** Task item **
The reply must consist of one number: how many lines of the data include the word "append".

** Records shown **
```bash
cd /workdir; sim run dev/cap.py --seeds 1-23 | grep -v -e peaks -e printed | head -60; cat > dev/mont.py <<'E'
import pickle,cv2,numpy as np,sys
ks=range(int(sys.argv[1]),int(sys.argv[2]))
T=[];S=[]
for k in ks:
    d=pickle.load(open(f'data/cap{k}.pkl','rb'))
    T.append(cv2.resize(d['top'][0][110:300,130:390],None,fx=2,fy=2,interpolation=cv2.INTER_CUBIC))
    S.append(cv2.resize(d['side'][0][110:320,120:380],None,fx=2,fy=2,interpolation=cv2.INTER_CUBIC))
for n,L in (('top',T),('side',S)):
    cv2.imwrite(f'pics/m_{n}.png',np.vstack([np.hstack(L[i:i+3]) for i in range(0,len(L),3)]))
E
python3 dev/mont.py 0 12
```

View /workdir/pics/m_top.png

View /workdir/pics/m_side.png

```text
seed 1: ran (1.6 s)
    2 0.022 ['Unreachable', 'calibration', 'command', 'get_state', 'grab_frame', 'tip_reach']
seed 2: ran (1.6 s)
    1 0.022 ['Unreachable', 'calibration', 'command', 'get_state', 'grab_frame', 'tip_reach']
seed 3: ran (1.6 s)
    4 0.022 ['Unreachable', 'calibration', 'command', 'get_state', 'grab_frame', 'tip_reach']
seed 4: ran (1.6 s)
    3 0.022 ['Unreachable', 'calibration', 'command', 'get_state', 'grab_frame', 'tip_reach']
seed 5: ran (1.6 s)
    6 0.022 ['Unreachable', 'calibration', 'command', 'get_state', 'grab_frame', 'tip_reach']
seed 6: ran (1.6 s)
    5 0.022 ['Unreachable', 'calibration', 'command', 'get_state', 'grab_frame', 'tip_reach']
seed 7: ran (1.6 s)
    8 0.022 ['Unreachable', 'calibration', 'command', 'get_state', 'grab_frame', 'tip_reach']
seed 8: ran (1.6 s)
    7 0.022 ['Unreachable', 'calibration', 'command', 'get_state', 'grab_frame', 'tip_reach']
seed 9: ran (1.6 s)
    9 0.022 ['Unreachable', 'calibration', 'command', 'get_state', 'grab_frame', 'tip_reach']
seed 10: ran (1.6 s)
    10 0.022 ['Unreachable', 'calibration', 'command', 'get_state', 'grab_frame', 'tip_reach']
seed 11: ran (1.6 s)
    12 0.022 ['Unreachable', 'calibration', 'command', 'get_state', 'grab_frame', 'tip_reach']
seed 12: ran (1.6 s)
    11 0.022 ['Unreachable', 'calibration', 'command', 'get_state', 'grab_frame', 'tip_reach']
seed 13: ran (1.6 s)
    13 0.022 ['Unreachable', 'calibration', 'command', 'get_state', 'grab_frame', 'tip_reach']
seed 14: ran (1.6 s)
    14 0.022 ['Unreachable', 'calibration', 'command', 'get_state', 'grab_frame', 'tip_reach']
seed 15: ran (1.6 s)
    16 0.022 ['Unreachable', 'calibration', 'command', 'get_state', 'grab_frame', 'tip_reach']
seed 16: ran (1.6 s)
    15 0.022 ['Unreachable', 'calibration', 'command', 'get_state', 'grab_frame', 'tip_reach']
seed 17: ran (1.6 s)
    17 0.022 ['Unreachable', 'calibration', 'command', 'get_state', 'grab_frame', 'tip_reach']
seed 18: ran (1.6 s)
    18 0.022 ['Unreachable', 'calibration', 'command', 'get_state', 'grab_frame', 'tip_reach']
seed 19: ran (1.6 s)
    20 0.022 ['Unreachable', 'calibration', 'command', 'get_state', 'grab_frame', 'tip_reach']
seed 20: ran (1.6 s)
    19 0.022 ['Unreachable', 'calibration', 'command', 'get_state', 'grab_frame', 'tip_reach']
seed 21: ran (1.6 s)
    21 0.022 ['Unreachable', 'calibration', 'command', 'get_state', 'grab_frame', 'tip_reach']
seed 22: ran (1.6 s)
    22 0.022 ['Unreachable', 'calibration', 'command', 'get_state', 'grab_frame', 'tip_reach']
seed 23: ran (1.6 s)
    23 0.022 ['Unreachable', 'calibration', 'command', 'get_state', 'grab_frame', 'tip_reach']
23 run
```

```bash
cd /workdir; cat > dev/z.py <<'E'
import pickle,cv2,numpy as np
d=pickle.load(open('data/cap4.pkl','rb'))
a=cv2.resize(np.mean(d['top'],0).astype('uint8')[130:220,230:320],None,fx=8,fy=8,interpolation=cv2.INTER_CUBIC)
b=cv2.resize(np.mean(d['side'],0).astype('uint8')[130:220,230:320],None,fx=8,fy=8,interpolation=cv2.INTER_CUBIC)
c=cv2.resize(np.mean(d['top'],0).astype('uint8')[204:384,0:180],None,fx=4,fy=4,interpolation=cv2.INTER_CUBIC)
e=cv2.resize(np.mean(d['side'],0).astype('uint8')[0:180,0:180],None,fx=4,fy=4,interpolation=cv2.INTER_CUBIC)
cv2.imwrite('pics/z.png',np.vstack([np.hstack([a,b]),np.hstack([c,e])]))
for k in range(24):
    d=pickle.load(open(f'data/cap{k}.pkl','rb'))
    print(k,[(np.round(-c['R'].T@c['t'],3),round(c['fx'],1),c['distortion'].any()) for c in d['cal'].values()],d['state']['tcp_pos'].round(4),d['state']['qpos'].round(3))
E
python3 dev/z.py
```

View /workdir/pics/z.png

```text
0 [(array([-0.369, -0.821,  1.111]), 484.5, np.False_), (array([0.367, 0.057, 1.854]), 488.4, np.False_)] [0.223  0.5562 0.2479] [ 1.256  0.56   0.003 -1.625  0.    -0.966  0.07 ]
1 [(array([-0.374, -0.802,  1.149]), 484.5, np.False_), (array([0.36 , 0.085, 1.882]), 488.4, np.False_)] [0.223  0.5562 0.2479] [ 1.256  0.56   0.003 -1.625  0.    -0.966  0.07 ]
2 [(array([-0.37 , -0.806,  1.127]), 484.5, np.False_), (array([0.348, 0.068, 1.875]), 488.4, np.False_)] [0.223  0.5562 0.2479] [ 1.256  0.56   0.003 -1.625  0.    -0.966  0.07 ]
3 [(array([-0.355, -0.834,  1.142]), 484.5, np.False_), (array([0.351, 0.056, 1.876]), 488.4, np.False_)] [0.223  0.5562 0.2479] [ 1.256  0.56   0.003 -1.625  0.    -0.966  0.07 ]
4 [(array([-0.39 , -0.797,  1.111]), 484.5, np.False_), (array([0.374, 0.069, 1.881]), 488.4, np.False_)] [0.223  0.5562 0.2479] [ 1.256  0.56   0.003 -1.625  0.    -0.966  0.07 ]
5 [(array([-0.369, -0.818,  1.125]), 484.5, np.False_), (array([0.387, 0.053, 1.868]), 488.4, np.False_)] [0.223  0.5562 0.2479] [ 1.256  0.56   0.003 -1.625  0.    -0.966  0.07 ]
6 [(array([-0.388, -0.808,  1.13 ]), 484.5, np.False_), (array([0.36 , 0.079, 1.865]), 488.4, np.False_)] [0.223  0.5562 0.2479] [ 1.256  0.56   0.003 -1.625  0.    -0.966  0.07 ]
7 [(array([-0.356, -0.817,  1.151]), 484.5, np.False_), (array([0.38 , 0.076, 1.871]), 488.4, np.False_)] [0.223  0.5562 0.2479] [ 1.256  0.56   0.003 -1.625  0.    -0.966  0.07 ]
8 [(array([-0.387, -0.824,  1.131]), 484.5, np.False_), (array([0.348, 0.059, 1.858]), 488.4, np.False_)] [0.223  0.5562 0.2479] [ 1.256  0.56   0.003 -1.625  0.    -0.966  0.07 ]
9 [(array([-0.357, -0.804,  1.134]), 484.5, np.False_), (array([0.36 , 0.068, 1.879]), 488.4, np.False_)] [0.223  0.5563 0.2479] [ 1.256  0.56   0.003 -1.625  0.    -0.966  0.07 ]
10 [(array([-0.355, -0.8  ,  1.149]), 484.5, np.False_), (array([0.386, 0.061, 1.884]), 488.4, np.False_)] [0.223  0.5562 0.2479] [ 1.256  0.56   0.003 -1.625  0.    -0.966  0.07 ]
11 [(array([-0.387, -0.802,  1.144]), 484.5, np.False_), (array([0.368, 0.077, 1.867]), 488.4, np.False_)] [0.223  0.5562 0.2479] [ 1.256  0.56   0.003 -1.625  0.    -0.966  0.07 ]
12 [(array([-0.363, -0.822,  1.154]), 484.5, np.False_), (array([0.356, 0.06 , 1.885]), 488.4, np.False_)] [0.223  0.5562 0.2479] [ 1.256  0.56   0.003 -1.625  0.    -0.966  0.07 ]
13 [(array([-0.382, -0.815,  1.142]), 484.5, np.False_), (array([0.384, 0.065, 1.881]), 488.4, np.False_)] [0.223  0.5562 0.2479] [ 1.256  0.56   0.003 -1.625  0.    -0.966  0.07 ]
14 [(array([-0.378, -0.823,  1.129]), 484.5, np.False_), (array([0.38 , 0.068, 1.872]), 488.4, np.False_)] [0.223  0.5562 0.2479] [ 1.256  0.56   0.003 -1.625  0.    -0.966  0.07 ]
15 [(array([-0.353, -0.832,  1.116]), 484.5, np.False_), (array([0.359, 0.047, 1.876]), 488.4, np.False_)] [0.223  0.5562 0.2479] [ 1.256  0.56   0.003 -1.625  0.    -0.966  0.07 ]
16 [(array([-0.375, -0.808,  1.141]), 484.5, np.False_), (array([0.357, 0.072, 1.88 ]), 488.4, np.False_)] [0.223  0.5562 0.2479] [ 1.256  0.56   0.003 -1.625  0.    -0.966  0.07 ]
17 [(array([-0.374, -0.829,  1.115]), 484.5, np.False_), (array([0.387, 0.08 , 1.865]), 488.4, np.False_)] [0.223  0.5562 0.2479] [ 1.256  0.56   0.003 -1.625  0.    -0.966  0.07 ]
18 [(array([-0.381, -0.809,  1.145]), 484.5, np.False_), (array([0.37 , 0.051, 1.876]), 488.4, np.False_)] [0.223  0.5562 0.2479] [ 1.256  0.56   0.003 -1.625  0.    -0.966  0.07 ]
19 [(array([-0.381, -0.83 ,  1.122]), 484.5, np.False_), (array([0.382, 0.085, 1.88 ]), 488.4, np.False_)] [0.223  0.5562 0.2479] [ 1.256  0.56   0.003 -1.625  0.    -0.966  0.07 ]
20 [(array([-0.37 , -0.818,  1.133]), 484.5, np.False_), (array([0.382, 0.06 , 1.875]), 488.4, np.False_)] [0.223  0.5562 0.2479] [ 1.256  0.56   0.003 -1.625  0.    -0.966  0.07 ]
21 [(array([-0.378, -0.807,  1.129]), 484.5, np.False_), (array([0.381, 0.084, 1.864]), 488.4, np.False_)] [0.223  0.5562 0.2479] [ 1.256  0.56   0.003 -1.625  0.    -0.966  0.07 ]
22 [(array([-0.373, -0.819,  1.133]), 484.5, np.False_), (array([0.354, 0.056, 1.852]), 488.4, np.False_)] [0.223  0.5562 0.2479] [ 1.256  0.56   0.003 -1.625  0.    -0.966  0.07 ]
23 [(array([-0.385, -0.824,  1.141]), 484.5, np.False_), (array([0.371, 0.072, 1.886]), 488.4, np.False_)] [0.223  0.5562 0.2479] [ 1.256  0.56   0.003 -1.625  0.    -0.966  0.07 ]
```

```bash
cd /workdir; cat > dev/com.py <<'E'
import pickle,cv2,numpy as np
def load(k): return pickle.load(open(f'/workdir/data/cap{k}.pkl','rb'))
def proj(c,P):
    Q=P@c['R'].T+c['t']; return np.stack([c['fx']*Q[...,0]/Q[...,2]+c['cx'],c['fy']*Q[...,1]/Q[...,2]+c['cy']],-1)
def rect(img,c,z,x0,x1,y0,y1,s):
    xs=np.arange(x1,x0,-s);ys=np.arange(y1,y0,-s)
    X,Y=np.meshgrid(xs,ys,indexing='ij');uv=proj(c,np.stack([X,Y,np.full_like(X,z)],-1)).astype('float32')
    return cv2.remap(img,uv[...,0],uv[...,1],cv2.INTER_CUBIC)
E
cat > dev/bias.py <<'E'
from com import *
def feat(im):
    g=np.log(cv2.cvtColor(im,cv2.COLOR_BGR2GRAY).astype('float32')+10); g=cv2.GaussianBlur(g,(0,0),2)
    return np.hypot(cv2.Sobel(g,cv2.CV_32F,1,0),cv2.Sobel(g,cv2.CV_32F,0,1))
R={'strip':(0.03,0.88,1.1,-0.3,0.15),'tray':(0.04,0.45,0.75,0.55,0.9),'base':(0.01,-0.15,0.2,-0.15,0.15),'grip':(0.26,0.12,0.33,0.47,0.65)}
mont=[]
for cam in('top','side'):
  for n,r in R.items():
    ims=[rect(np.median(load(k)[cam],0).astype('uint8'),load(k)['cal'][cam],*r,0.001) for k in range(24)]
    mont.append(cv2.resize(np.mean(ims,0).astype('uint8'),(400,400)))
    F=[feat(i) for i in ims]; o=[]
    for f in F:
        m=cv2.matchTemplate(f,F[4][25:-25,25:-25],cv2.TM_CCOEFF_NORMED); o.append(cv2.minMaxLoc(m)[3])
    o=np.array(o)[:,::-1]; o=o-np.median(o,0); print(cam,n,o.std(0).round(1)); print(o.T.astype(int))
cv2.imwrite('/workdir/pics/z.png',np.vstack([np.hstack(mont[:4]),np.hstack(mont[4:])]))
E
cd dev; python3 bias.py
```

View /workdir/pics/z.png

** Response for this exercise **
4